How rosy is the Cider category in Scotland’s on-trade?

If cider had an emoji it would be one with a big smile and two plump shiny apple-red cheeks because in Scotland cider is experiencing both volume and value growth, thanks to the success of draught cider, which is in growth by 10.5% and 14.8% respectively.

In fact, the cider category in Scotland is worth £144million MAT (moving annual total), having grown by 1.4% since (CGA February 2019).

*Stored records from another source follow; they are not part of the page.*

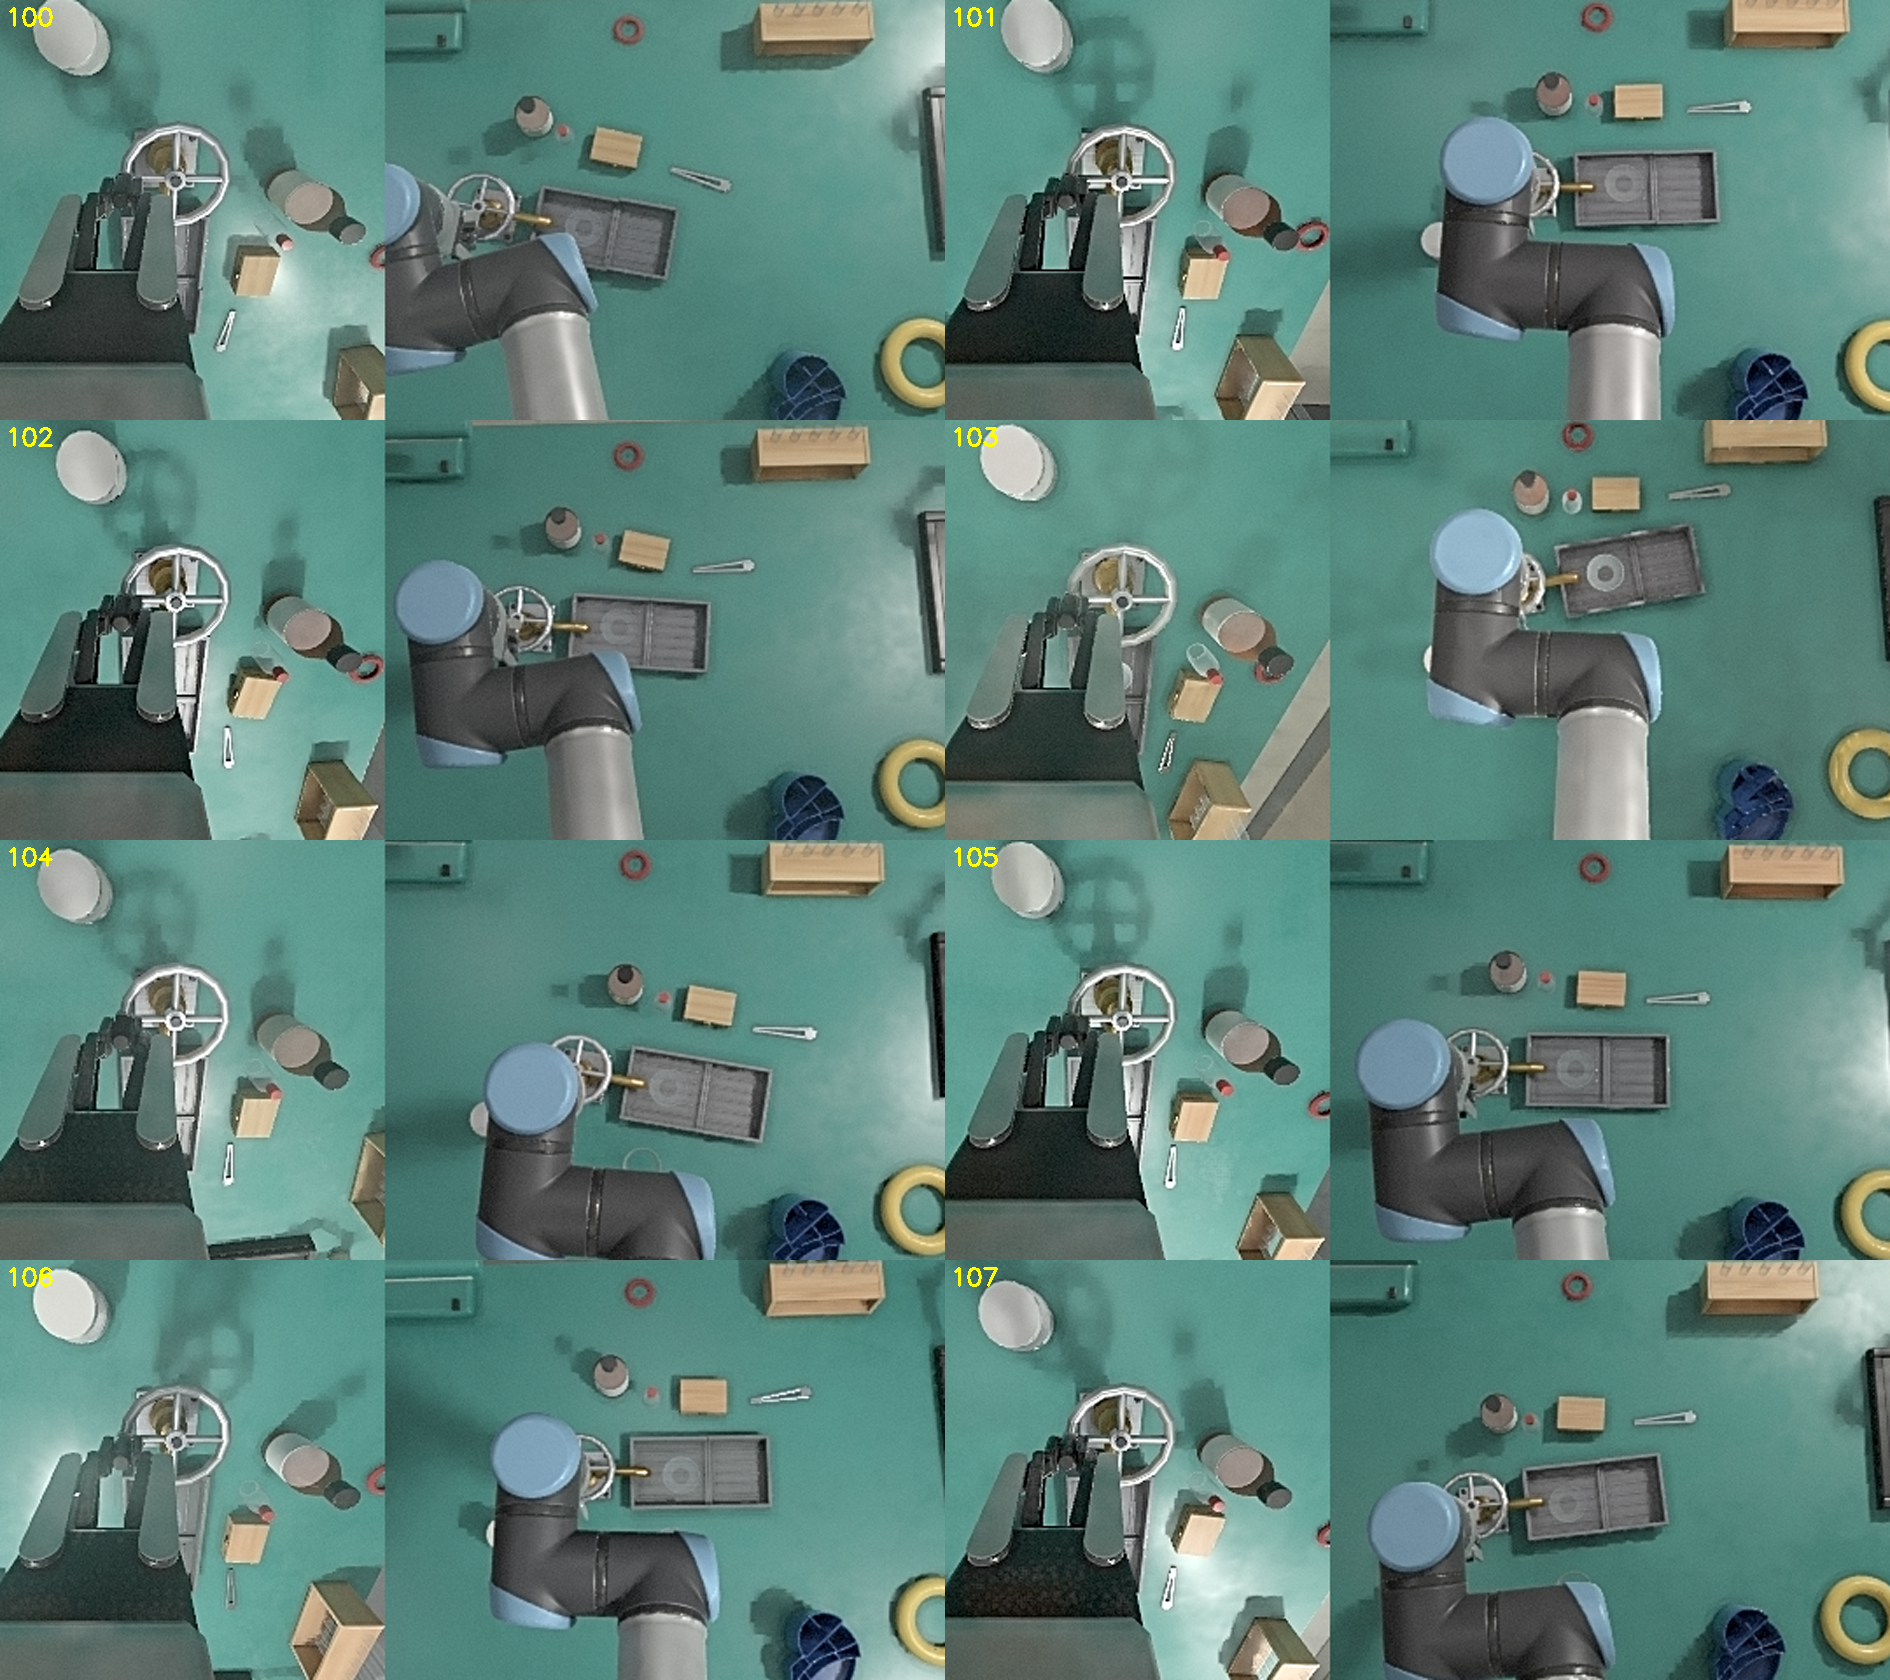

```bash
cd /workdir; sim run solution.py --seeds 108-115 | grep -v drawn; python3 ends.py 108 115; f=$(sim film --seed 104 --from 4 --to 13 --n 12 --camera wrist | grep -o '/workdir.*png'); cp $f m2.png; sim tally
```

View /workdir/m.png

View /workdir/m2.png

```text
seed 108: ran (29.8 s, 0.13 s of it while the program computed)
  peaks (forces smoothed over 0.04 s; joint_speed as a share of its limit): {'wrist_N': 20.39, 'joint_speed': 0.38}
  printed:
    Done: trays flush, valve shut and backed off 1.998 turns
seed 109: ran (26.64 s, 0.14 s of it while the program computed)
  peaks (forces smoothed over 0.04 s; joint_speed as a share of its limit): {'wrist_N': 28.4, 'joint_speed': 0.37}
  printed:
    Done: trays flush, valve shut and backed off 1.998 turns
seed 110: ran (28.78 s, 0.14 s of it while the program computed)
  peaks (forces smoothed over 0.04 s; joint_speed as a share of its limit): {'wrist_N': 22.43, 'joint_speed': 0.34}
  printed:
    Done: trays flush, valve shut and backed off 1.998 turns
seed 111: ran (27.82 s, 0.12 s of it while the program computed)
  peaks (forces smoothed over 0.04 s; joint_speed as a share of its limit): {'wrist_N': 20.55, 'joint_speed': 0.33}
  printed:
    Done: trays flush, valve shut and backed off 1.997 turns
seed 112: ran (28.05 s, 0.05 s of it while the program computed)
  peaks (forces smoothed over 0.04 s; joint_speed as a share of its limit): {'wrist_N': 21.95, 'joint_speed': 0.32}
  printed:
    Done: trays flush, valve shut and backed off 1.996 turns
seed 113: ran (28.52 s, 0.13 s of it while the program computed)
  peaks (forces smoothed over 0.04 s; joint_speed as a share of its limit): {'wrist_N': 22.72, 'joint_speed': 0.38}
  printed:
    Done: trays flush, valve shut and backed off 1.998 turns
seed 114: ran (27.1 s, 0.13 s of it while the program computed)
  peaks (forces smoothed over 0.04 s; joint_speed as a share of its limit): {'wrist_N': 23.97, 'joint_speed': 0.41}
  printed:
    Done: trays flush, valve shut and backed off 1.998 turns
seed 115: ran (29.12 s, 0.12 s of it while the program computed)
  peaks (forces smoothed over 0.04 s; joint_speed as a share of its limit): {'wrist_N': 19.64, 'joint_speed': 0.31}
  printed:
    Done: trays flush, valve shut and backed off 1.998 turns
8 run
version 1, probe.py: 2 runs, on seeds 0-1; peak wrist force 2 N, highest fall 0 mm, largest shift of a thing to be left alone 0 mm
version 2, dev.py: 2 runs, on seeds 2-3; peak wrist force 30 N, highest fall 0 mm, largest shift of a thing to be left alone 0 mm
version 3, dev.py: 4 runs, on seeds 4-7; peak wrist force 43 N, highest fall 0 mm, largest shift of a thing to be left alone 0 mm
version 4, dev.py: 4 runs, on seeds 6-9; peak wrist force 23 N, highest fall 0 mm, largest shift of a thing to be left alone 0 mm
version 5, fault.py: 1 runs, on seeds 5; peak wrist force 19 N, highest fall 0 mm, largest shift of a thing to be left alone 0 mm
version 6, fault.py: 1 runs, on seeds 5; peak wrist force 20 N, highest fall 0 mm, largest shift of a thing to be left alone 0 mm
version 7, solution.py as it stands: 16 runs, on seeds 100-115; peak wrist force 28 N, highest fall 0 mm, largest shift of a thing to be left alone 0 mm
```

Generating almost £2BN of revenue and enjoying 4% value growth annually (CGA December 2018) cider is one of the few categories in the wider UK on trade – along with gin and soft drinks – enjoying growth
in both volume and value sales. Its steady growth over the last five years has been largely driven by draught cider, which has experienced almost 9%
annual value growth and now occupies 68% total value share, whilst packaged cider holds 32% share (CGA December 2018).

WHAT THE TRADE SAYS…

“We just go in Orchard Thieves so it’s too early to say how it’s doing other than to say it did come about after a few customers requested a dryer cider. Rekorderlig in cans sell all year round but that tends to be a younger
demographic whereas the older customer tends to order pints and go for a dryer brand like Magners.”

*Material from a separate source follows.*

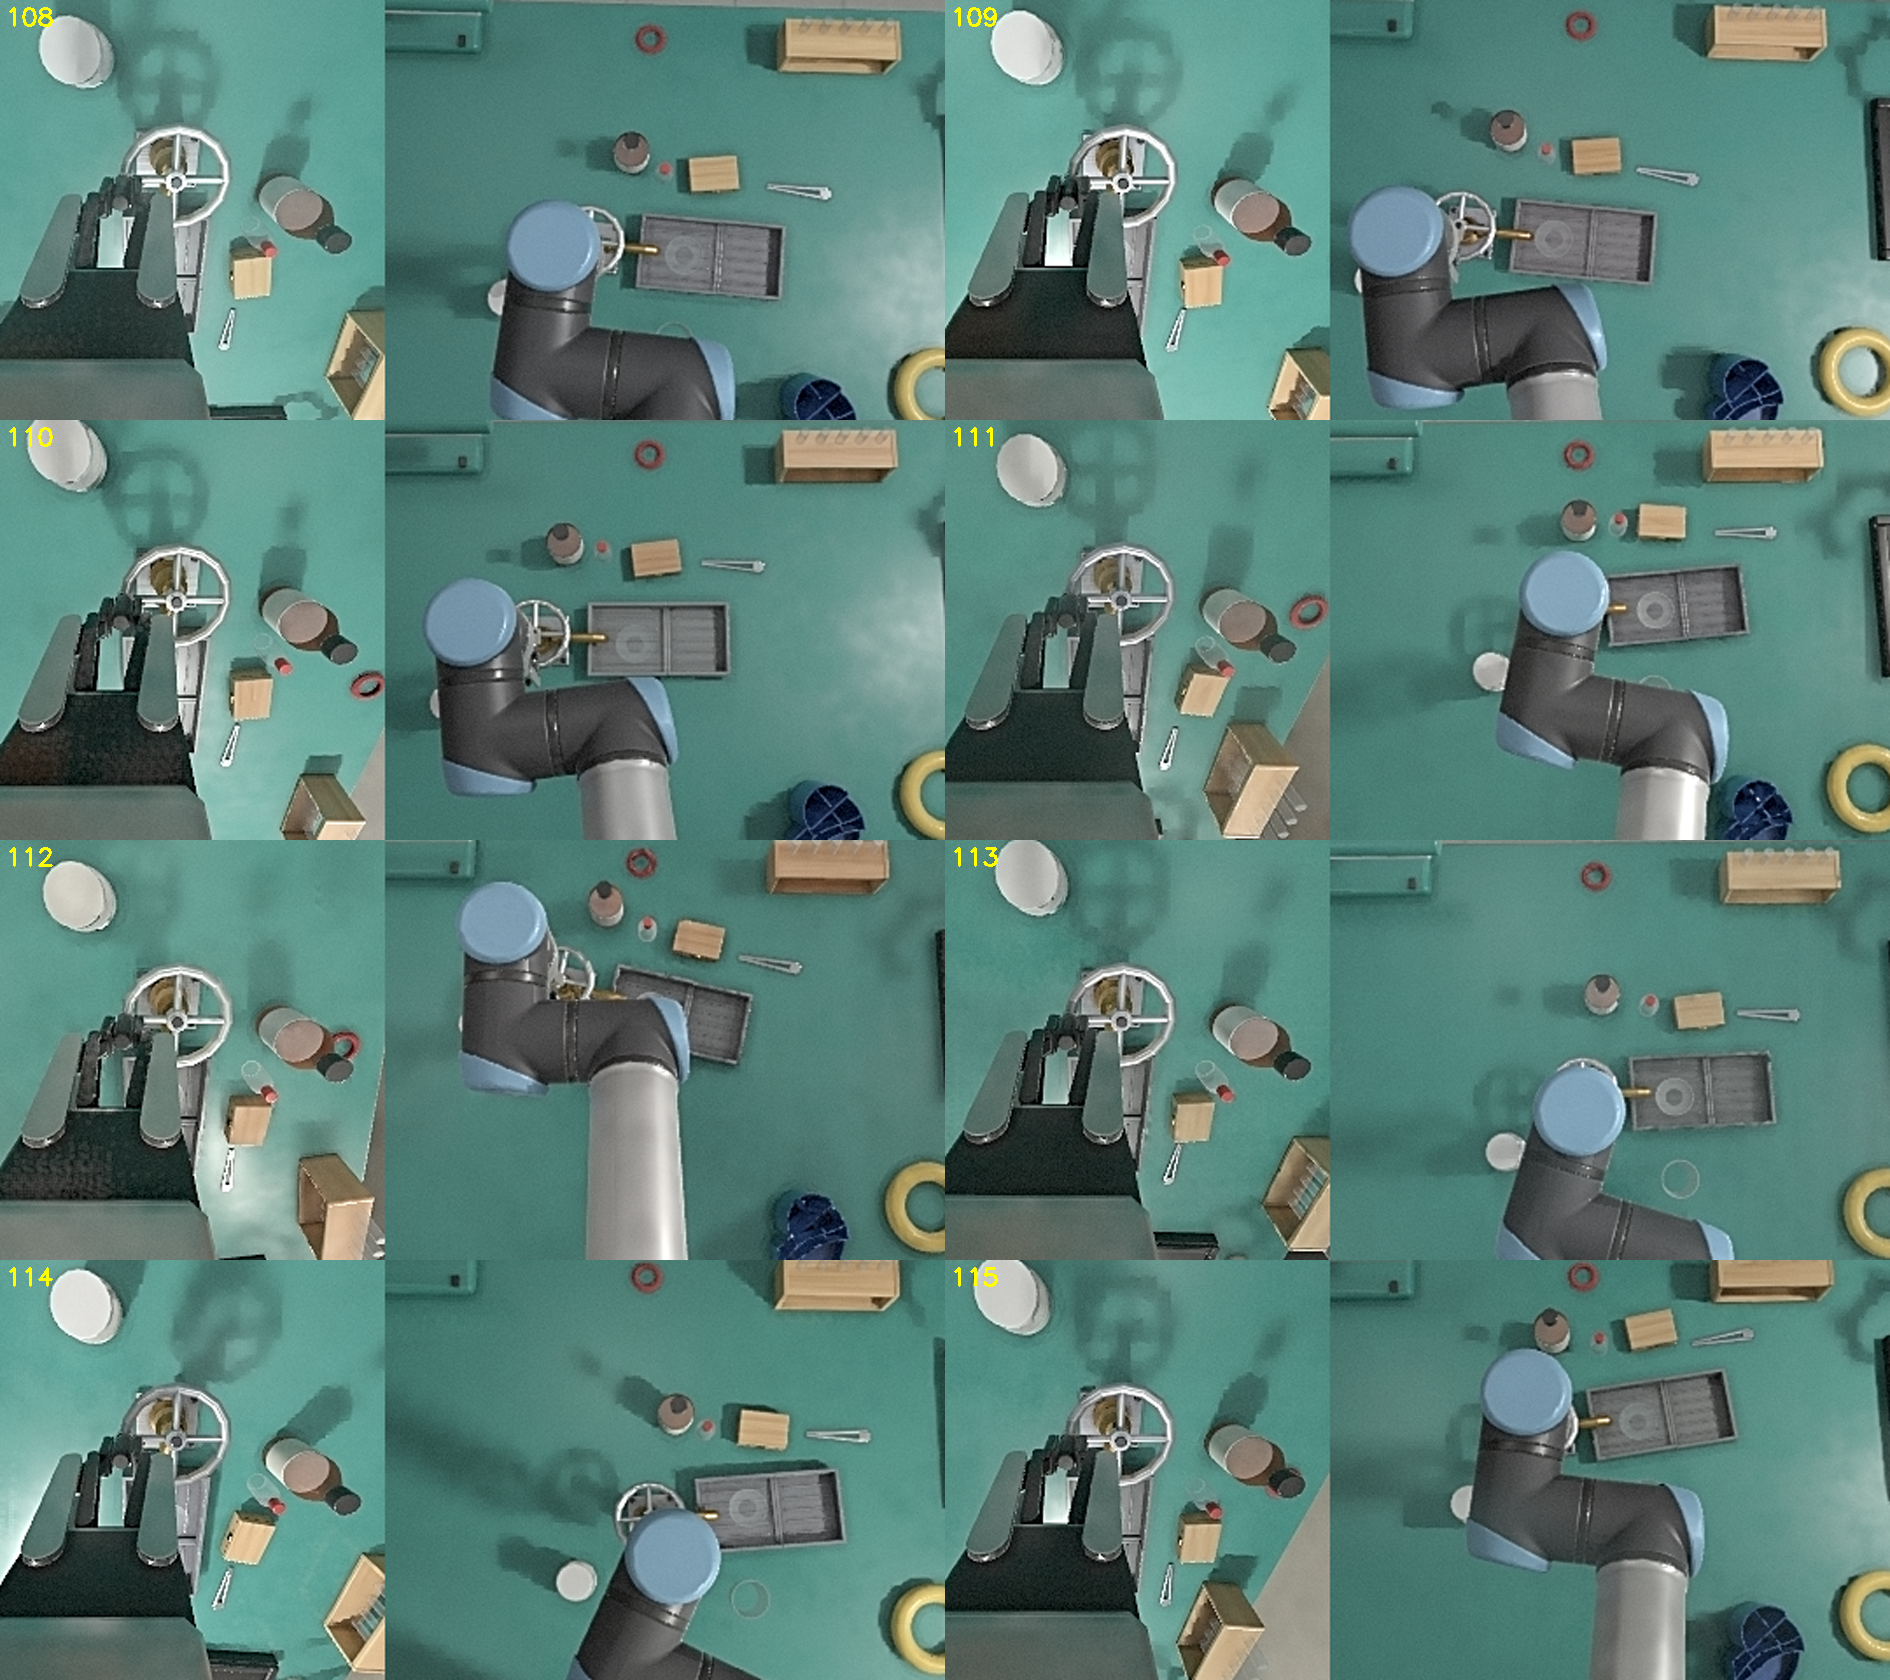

Holly Liddle, Bar 91, Glasgow

“I could talk about cider for hours and I can see a lot more
craft ciders gaining momentum in the next few years – in fact,
I can see it happening already. Cidersmiths is our main keg
but we do a lot of still ciders – Olivers does well as does
Westons and Hallets and Hecks – as do the naturally flavoured
sweeter ones. We tend to have a dry, medium and more perry
one on (pear-flavoured).”

Xander Lawrie, Angels Share, Edinburgh

“Kopparberg non-alcoholic is being asked for more and more
and the Strongbow Dark Fruits range is also very popular. We
all know that more people drink cider in the sunshine, but the
category ticks over all year long thanks to its popularity among
younger drinkers (that’s the 18 to 25 bracket). In fact, there
isn’t a day that goes by when we don’t sell cider. Customers
in their 30s and 40s are more likely to drink it when it’s sunny
and the over-ice pour is still attractive to customers.”

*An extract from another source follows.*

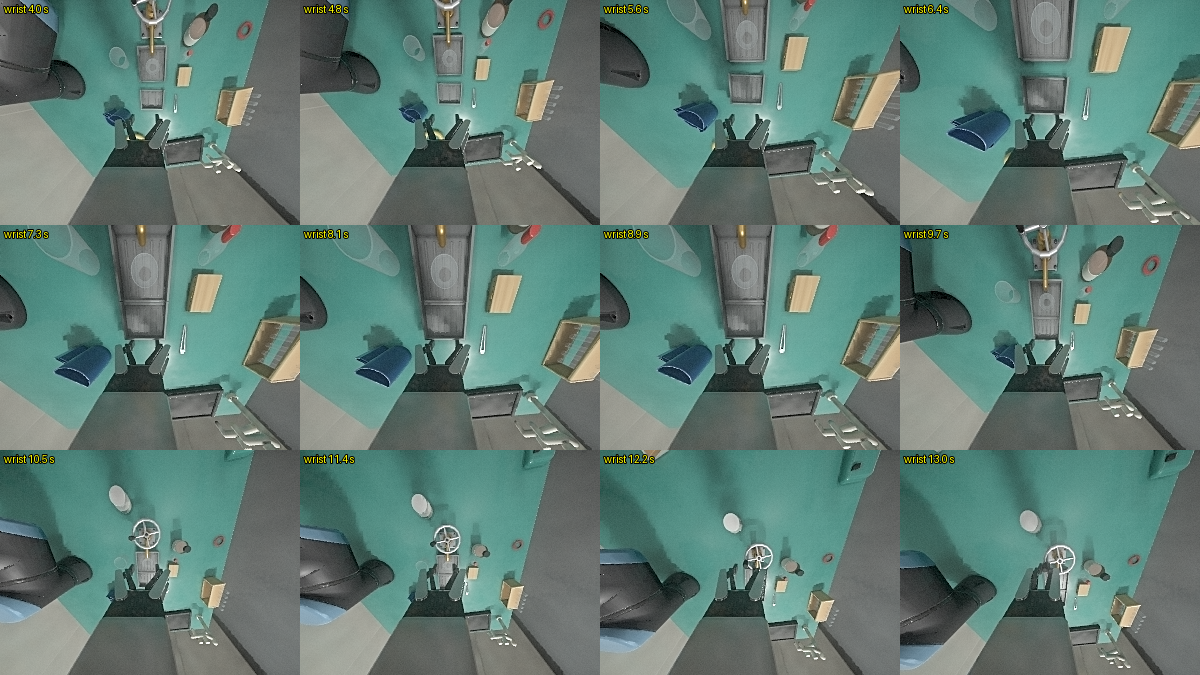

Lee Bruce, The Fort Hotel, Broughty Ferry

“Kopparberg mixed fruits non-alcoholic is doing really well and we have a huge outdoor area and a lot more people are driving and not drinking these days so we have upped our stock of non-alcoholic cider (and wine) by about two cases (for each category) per week. Magners also sells really well – about 2 kegs per week. But the biggest change I think is that people now expect a fruit garnish as part of the serve.”

Danny McKenna, The Birds and The Bees, Stirling

“We stock the classic Magners and Kopparberg ranges and our customers
are pretty happy with that. I do have a rotational keg and try to mix things up, which even the cider stalwarts are responsive to. For example, I’ve just ordered in a dry grape cloudy apple cider.”

John Kennedy, The Millhouse, Stewarton

FUN CIDER FACTS

There are over 350 varieties of cider apples in the UK – almost one for every day of the year. As well as the famous Hen’s Turd apple, you can make cider with apple varieties including Cat’s Head, Sheep’s Nose, Foxwhelp and Yellow Willy.

President John Adams, the third longest lived U.S. president, enjoyed a tankard of hard cider every morning with breakfast.